That stretch alone tells us the SEC didn’t truly begin to own college football until the BCS began in 1998 with Tennessee winning it all. From 1998 through 2022, the conference won 15 national titles in 25 years. Alabama captured six of them, all under Saban, and he added a seventh at LSU.

More than any other single event, Saban’s arrival at LSU in 2000 and his return to the conference at Alabama in 2007 forced the rest of the conference to step up or fade out. Since his BCS championship at LSU in 2003, five different conference schools have earned a banner. Four of them – Alabama (6), LSU (3), Florida (2) and Georgia (2) – have hung more than one. Auburn added the other in 2010.

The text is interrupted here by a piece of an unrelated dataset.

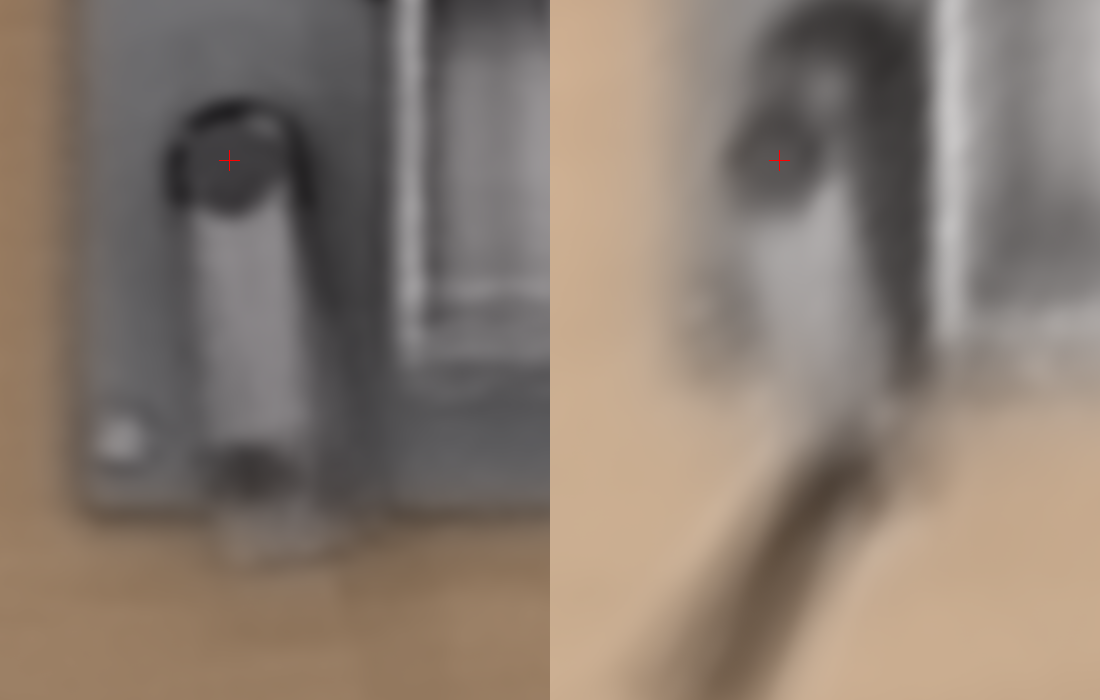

But now that Saban has retired to become Pat McAfee’s professional sidekick and Coach Prime’s commercial running buddy, there is a serious void at the top of the SEC food chain. Is there a future GOAT candidate among his disciples Smart, Sark and Lane Kiffin? Can his successor, Kalen DeBoer, turn a rocky start in Tuscaloosa into a lengthy, rewarding stay?

Is the SEC even capable of re-establishing its hegemony if Alabama proves incapable of leading the way in a post-Saban world?

There’s one thing we know for sure that the rest of the country seems to have forgotten. Football is too important at too many places in the SEC for the sport to roll over and play dead for long. Texas, given the deep pockets of its big cigars, is on the short list of realistic candidates to be the Alabama of the future, if that kind of dominance is even possible in an NFL Lite environment.

But first things first. Friday presents an excellent opportunity for the other UT to prove it belongs and to demonstrate the SEC is not going away. You’ve been warned, Longhorns. Around here, coming up short on the big stage is not alright, alright, alright. A’ight?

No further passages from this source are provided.